Mais il restait encore la Grande Porte Est.

Ce portail-là, les tourelles du train ne pouvaient pas le détruire.

— Arrête le train ! cria Ida. C'est une impasse ! Tu vas nous tuer !

— Détends-toi, Ida. J'ai toujours un coup d'avance.

Stef le dit avec une assurance totale — et enfonça les gaz.

Le train accéléra encore.

— T'es un malade ! Un fou !

— Crois-moi... tu n'as encore rien vu de ma folie.

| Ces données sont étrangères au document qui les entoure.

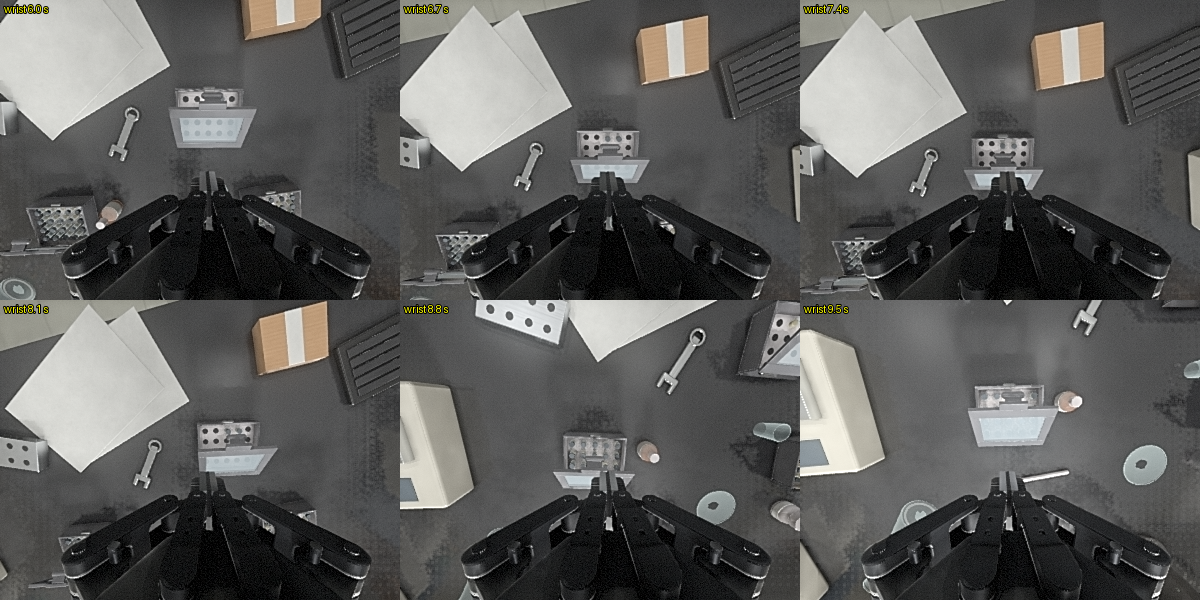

Alors que le train fonçait à une vitesse vertigineuse vers la Grande Porte, Ida se mit à hurler, et voulut s'emparer des commandes.

— Stooooooppp !

Stef l'en empêcha d'un bras.

— Regarde !

Ida regarda.

La Grande Porte se mit à fondre. Des flammes turquoise en jaillirent, dévorant peu à peu le métal du grand portail.

— Comment...

— HAHAHA ! Tu vois !

L'O0 franchit la Grande Porte, achevant de défoncer ce qu'il en restait.

Ida sortit la tête pour regarder en arrière.

Il vit la grande cité lumineuse, cernée de son mur de métal géant, hérissée de canons démesurés. En son centre, un panache de fumée montait encore. Peu à peu, les lumières de la ville se mirent à clignoter — puis à s'éteindre, une par une.

De l'autre côté, un coucher de soleil.

— On l'a fait, dit Stef.

Ida rentra la tête, et s'écroula au sol du wagon.

— J'arrive pas à y croire.

— Pourtant, c'est bien réel.

Ida leva vers lui un regard noir.

— Tu me remercieras plus tard, dit Stef. Crois-moi.

Le train fonça droit dans la forêt sombre.